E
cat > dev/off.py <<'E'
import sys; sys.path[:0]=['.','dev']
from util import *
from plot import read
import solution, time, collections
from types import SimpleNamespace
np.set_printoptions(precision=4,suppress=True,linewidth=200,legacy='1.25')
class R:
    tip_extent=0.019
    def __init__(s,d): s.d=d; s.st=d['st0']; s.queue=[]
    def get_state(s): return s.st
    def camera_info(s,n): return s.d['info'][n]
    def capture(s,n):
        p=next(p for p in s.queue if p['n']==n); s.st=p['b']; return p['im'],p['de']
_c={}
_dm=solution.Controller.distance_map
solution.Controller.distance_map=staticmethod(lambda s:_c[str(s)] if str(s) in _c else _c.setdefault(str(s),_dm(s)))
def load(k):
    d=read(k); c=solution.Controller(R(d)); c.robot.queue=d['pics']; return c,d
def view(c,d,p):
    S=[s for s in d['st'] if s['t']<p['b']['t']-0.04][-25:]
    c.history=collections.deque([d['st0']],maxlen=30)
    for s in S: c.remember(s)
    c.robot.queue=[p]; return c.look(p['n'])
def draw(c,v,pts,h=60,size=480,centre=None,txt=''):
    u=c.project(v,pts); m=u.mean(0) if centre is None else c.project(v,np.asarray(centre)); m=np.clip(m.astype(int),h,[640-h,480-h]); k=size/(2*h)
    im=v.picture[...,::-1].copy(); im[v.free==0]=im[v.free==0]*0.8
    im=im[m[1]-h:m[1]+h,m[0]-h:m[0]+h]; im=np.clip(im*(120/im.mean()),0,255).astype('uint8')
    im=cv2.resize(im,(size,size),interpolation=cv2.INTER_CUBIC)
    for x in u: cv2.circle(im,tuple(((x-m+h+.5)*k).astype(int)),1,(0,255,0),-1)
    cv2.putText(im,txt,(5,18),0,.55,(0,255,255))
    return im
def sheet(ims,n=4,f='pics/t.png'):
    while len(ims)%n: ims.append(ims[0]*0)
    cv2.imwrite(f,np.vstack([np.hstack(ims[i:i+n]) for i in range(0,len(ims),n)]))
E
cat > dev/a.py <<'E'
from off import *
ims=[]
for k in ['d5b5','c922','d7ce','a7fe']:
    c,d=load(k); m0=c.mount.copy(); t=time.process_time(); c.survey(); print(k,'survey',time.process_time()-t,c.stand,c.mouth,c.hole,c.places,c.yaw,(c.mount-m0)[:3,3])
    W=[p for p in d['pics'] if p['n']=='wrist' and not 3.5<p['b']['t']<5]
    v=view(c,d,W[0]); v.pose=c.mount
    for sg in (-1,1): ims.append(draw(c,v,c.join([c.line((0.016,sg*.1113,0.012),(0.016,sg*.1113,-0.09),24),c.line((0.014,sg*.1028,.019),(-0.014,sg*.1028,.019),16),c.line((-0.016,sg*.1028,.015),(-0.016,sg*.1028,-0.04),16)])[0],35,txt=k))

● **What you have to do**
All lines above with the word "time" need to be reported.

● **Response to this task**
import solution, time, collections
    c,d=load(k); m0=c.mount.copy(); t=time.process_time(); c.survey(); print(k,'survey',time.process_time()-t,c.stand,c.mouth,c.hole,c.places,c.yaw,(c.mount-m0)[:3,3])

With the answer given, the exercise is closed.